Antonio Machado, Spain

‘Y ha de morir contigo el mundo mago

And is that magical world to die with you,
where memory goes guarding
life’s purest breaths
first love’s white shadow,
 
the voice that entered your heart, the hand
that you had wished to hold in dream,
and all things loved
that touched the soul, the depths of sky?
 
And is that world of yours to die with you,
the old life you renewed and set in order?
Have the anvils and crucibles of your spirit
laboured here only for dust and wind?

LII: Meditation

Now the moon goes climbing
over the orange grove.
And Venus is shining
like a glass dove.
 
Amber and beryl
beyond the far mountain,
and over the calm ocean
sky of porcelain, purple.
 
Now it’s night in the garden
– about its tasks goes water!
and only the scent of jasmine,
the nightingale of odours.
 
From ocean to ocean
How silent it seems, the war,
while Valencia blossoms
drinking the Guadalviar!
 
Valencia of slender towers
and soft nights, Valencia,
I’ll be there with you,
when you I no longer see–
where sand adds to the meadow,
where the violet sea recedes.

© Antonio Machado (heirs)
Translations: A.S. Kline

© Antonio Machado (heirs)
Translations: A.S. Kline

Antonio Machado is one of the most popular poets in Spain, born in Seville in 1875. His family moved to Madrid 8 years later.

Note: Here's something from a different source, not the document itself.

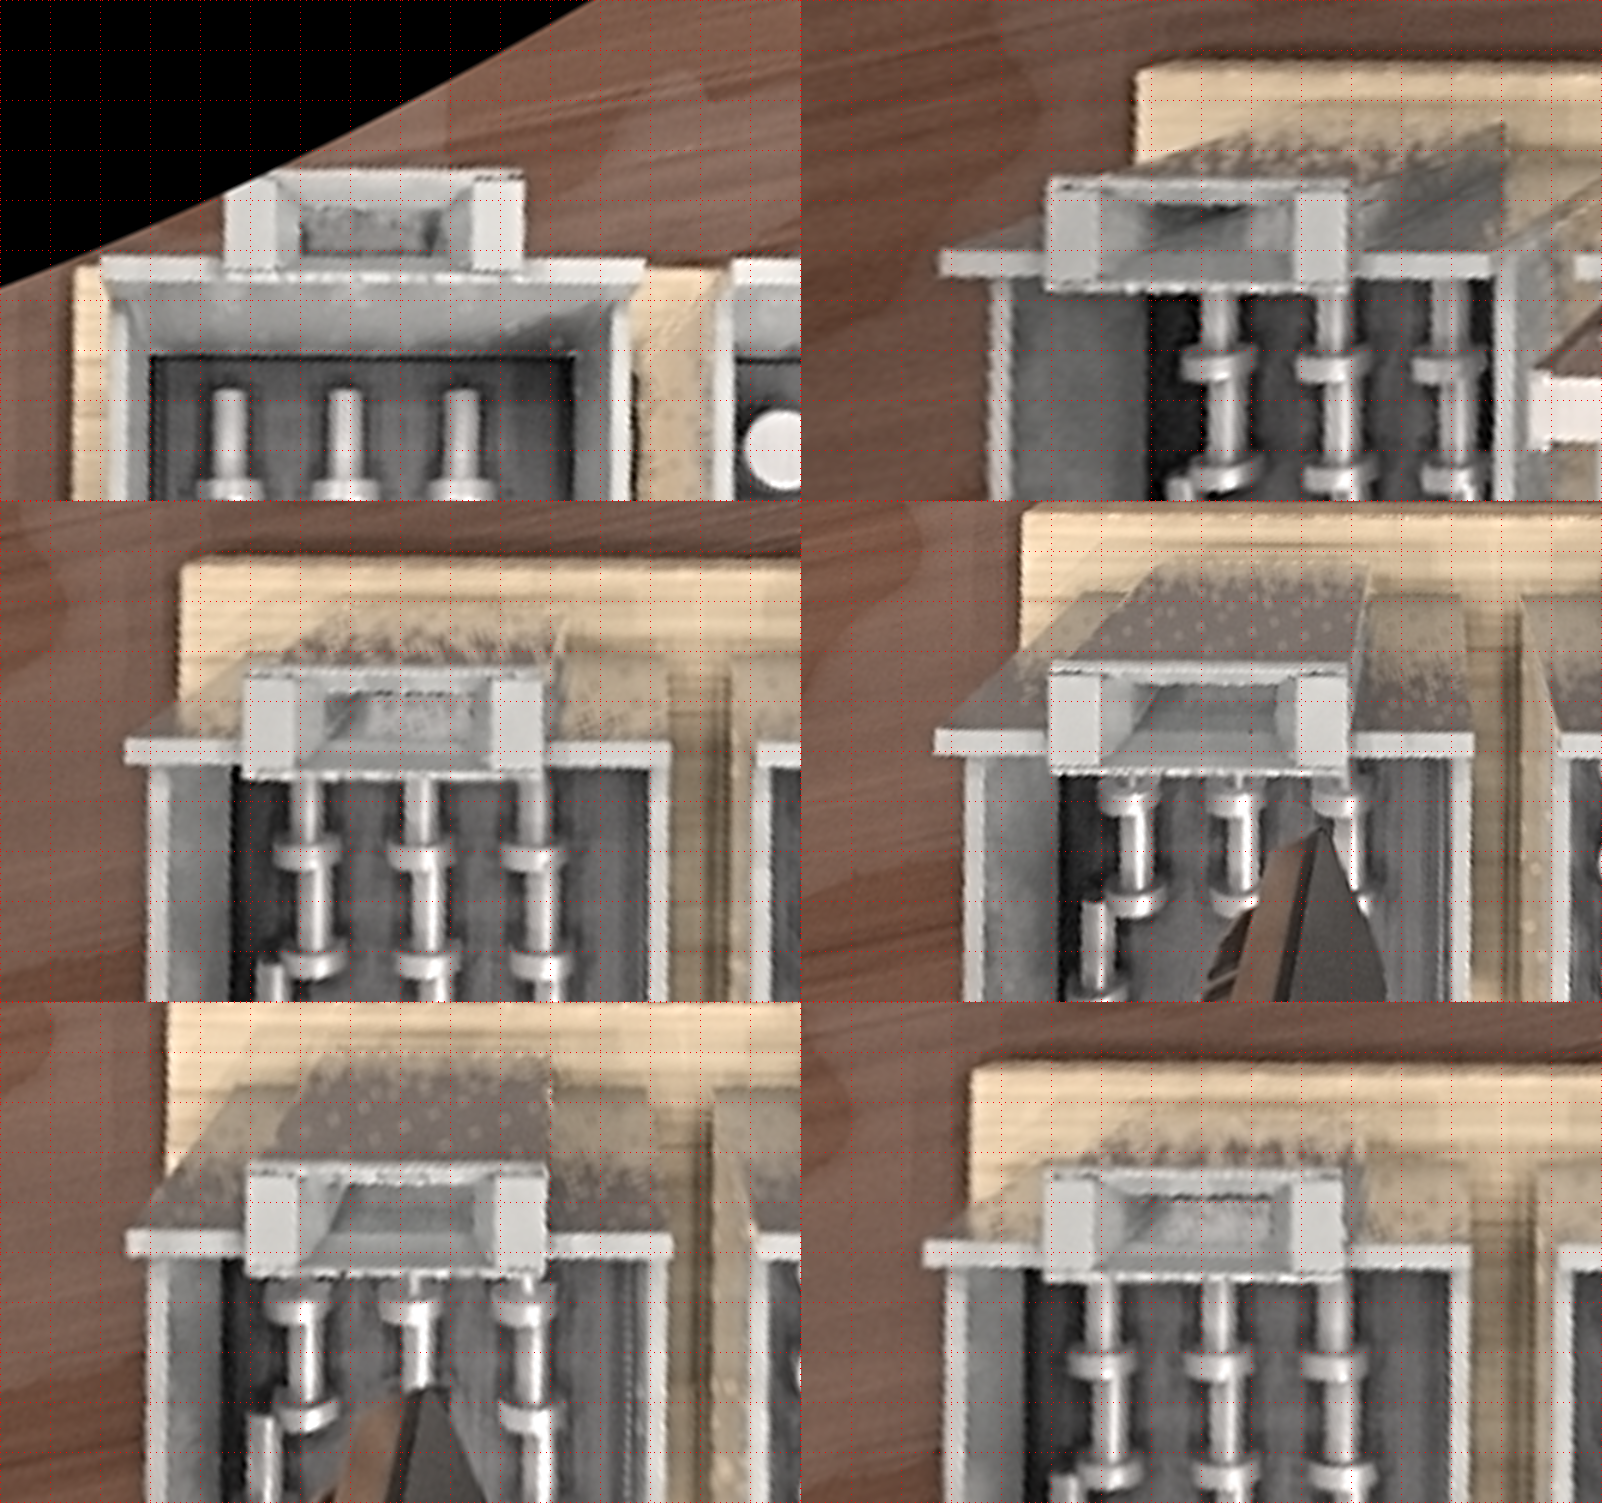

He studied in Madrid and subsequently moved to Soria, where he taught French.   His early poetry, including Soledades (1903) and Soledades, galerías y otros poemas (1907) were strongly influenced by the French modernist movement.  His marriage in 1909 resulted in his happiest and most fertile poetic period. Campos de Castilla appeared in 1912.  During that time, the dominant themes in his poetry were nature, Castile and the Romancero (ballads).
His wife died only five years into their marriage and Machado moved from their home in Soria to Baeza.  He became one of the many victims of the Spanish Civil War. He travelled to Valencia at the beginning of the war, supporting the Republic. In February 1939 he fled across the Pyrenees with his mother and a brother, but became ill during the trip and died shortly thereafter in Collioure.  Machado's Obras Completas (Complete Works) were published in 1947, recently by Espasa-Calpe, 2006.